Les racines du snowboard : la grand-mère d’un champion olympique, un emploi de tonte de pelouse et Jake Burton

L’Impact de Jake Burton sur le Snowboard

LIVIGNO, Italie (AP) — Il n’y aurait peut-être pas de snowboard aux Jeux Olympiques, ni même de snowboards, s’il n’y avait pas eu un entrepreneur nommé Jake Burton. Dans un coup du sort étonnant, la grand-mère de l’un des meilleurs riders du sport aux Jeux de Milan-Cortina a joué un rôle inattendu. Il y a des décennies, à des milliers de kilomètres de la montagne, elle a engagé Burton pour tondre sa pelouse.

La grand-mère de la championne en titre du slopestyle, Zoi Sadowski-Synnott, vivait sur Long Island dans les années 1970 et a vu un flyer proposant « l’amélioration extérieure » — allant d’une refonte complète de l’arrière-cour à une tonte hebdomadaire de la pelouse. Cette entreprise que Burton a gérée en tant qu’adolescent était l’une des premières étincelles d’un esprit entrepreneurial qui a fini par créer un géant du sport : la société de snowboard Burton.

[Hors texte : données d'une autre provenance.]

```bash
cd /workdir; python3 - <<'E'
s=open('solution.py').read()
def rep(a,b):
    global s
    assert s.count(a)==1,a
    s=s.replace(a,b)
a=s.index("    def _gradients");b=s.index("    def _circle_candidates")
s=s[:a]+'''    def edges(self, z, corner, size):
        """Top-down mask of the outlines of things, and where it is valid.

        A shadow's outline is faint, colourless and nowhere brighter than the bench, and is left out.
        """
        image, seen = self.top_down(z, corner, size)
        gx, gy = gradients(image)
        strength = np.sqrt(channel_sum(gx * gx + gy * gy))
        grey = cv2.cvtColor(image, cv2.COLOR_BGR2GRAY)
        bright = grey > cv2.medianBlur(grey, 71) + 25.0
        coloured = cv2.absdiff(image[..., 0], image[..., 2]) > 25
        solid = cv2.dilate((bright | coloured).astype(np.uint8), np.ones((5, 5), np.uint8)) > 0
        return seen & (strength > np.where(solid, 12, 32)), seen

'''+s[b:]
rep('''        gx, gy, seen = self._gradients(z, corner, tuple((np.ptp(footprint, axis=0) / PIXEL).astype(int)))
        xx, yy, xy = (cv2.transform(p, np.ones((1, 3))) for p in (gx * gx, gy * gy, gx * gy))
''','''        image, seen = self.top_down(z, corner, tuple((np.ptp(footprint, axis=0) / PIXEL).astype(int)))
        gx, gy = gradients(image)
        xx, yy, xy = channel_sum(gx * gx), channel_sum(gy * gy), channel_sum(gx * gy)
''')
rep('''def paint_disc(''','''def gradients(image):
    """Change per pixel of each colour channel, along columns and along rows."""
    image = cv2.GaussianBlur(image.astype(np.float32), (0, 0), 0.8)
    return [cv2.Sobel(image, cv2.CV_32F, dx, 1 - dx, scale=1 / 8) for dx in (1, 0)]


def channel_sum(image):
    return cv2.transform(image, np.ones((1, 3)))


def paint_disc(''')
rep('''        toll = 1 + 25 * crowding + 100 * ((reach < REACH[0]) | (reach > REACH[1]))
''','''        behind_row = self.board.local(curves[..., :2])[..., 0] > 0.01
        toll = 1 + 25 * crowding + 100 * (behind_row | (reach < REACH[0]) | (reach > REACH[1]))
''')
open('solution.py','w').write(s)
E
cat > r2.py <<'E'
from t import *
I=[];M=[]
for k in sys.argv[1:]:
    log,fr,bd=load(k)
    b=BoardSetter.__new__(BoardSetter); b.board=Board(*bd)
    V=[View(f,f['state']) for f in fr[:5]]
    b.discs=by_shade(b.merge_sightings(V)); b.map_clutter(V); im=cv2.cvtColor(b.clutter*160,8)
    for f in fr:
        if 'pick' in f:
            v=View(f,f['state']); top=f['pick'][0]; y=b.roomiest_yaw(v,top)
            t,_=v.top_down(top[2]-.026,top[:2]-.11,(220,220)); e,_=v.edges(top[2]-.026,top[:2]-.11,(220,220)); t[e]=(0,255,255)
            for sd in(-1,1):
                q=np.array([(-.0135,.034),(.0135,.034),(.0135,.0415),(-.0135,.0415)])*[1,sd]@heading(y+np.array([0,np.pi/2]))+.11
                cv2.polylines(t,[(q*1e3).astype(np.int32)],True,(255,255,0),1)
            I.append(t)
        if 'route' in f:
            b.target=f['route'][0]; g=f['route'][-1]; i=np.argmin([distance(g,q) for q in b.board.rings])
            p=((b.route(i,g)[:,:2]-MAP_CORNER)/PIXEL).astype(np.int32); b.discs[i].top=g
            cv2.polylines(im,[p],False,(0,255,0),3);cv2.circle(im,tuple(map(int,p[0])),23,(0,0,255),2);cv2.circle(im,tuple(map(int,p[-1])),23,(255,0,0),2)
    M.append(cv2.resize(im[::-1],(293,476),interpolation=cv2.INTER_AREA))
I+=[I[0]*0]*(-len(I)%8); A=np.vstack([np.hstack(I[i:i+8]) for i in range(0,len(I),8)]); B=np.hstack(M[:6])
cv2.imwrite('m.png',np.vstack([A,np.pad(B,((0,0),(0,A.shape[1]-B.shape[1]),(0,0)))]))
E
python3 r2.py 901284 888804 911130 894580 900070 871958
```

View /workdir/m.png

« Quand je l’ai rencontré, il était assez seul, » a déclaré Donna Carpenter, la femme et partenaire commerciale de Burton, qui est à Livigno pour les Jeux Olympiques. « Personne ne croyait en lui. Tout le monde pensait qu’il était fou. Il travaillait 11 à 12 heures par jour tout seul au fond d’une grange. Il était déterminé. Il disait toujours : ‘Le succès est la meilleure des vengeances.' »

Peu de temps après que Sadowski-Synnott ait signé avec Burton, les familles ont commencé à comparer leurs notes et le lien a été établi. Burton, alors connu sous le nom de Jake Burton Carpenter, est décédé en 2019. C’est la deuxième édition des Jeux Olympiques d’hiver sans lui, mais il est difficile de surestimer son importance dans ce sport.

« Je n’ai rencontré Jake qu’une seule fois, lors d’un Burton U.S. Open, juste après que j’ai signé avec Burton, » a déclaré Sadowski-Synnott. « C’était spécial. Sans lui, nous n’aurions pas de snowboard. »

Le Parcours de Jake Burton

Burton est passé de la tonte de pelouses à l’Université de New York, où il a obtenu un diplôme en économie, puis à Wall Street. À la fin des années 1970, il a abandonné cela et est retourné dans le Vermont pour tenter sa chance. Il voulait voir jusqu’où le « Snurfer », une paire de skis fixés ensemble inventée par Sherman Poppen une décennie plus tôt, pourrait l’emmener.

« J’avais une vision qu’il y avait un sport là, » a déclaré Burton Carpenter lors d’une interview en 2010 avec l’Associated Press. Il a passé des années, voire des décennies, à se frayer un chemin dans des stations qui ne voulaient rien avoir à faire avec le snowboard, jugeant à la fois le dispositif et ses riders trop rugueux, trop grunge et trop dangereux pour les foules d’élite qu’ils recherchaient.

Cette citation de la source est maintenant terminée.